= Richard D'Aeth =

British educationalist

Hugh Richard Xenophon D'Aeth (3 June 1912 – 19 February 2008) was a British educationalist and President of Hughes Hall, Cambridge, from 1978 to 1984.

==Early life==
D'Aeth was born in Vancouver, British Columbia, the son of Walter D'Aeth and Marion Turnbull. He was educated at Bedford School and Emmanuel College, Cambridge. At Emmanuel, he was a scholar and took a first class Honours degree in Natural Science before completing his PhD.

==Career==
D'Aeth's first job was as a schoolmaster at Gresham's School in Norfolk, from 1938 to 1940, after which he served in the Royal Air Force during the Second World War. In 1946 he was appointed one of Her Majesty's Inspectors of Schools. In 1952 he took up an appointment as the Professor of Education at the University College of the West Indies and in 1958 returned to the United Kingdom as the first full Professor of Education at the young Exeter University, where he remained until a merger with St Luke's College in 1978 created a new School of Education.
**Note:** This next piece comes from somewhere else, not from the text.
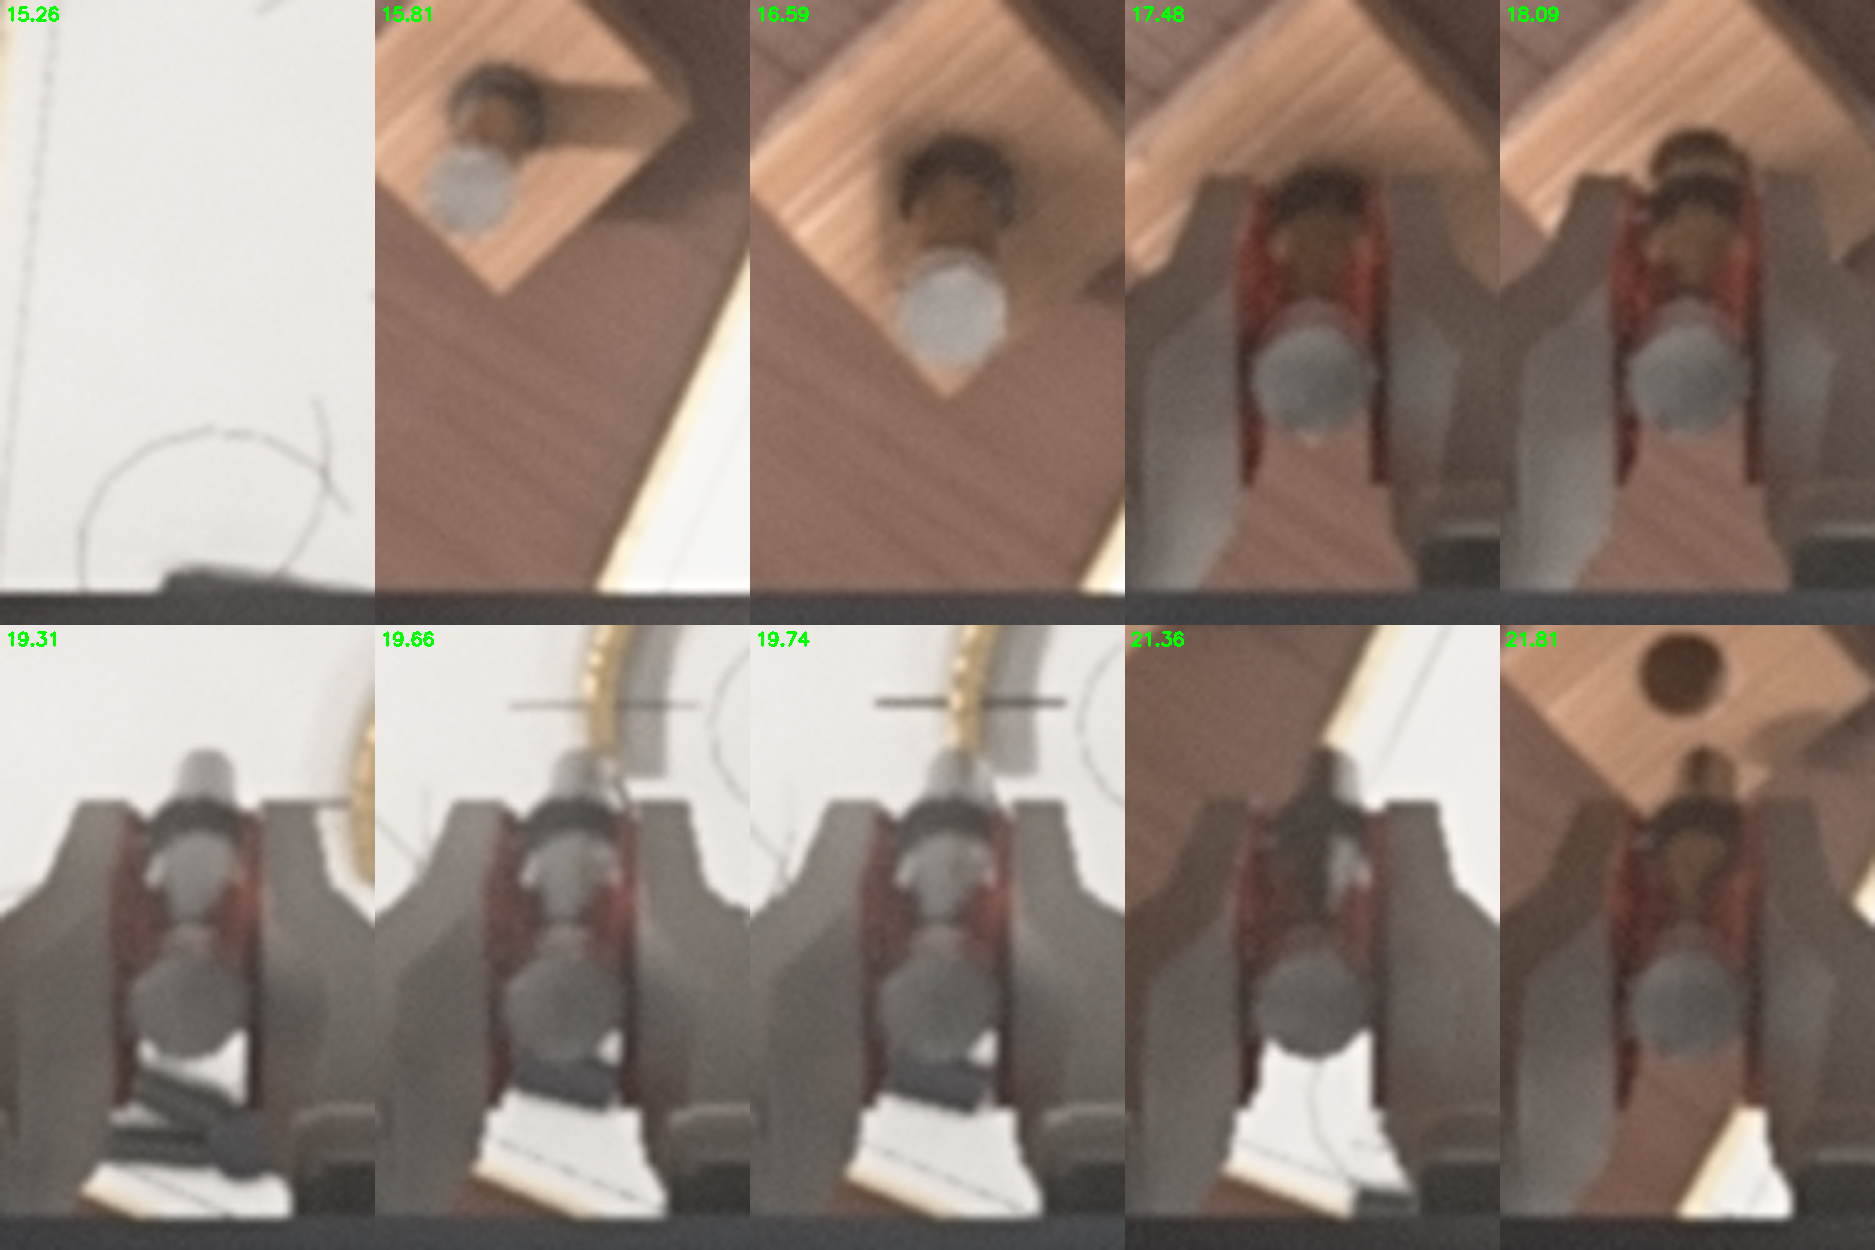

He was then appointed as President of Hughes Hall, Cambridge, where he remained for six years. He was also a Commonwealth Fellow at Harvard University and retired to Stoke Gabriel, near Totnes, Devon in 1984.

==Publications==
D'Aeth's most significant publication was his Education and Development in the Third World (Farnborough, UK: Saxon House Press; Lexington, Mass: Lexington Books, 1975).